Twilight wandered around the back of the building, shivered as the deep snow rode against her exposed legs and dripped down into her boots. She crossed back to the same shipping door that Sunset had pointed out to her, all those years ago. To her delight, the trick still worked and the door slipped up just enough for her to scurry under.

Rising to her feet and brushing the filth from her skirt, Twilight stood in the dingy light of the dusty interior. It was cold inside as well- though the towering grey walls made excellent windbreaks.

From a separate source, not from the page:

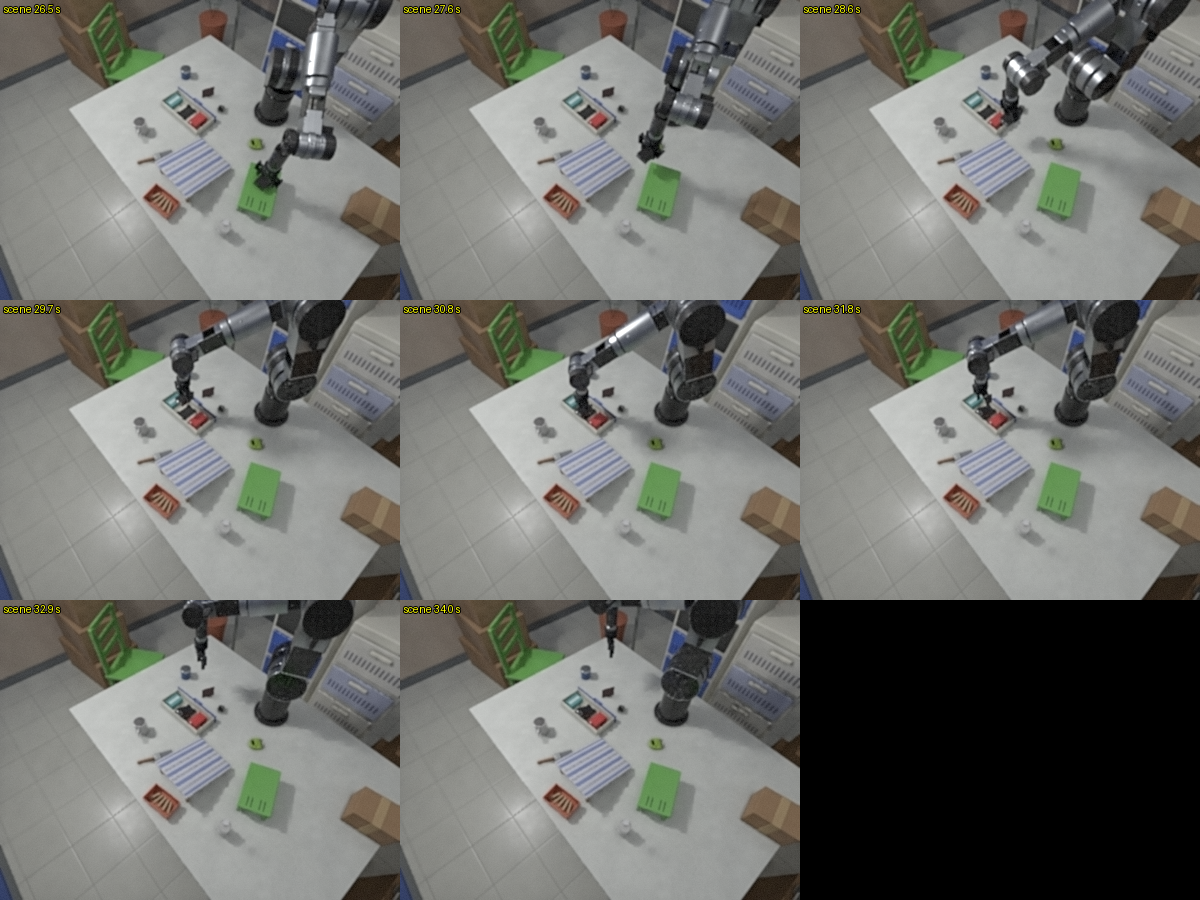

Small piles of snow clumped against the corners of the room and the mounts of old machinery. The musty foundry floor was dark, full of shadows cast by a bizarre yellow light as the sun’s faint beams just barely managed to punch through the old, light-crazed plexiglass.

Twilight’s boots loudly stomped against the cracked, blackened concrete as their owner crept through the empty space, carefully stepping around rickety equipment that dangled from rusted chains. She had only been here once, and it had been sixty years ago, but she remembered the path well. How could she forget?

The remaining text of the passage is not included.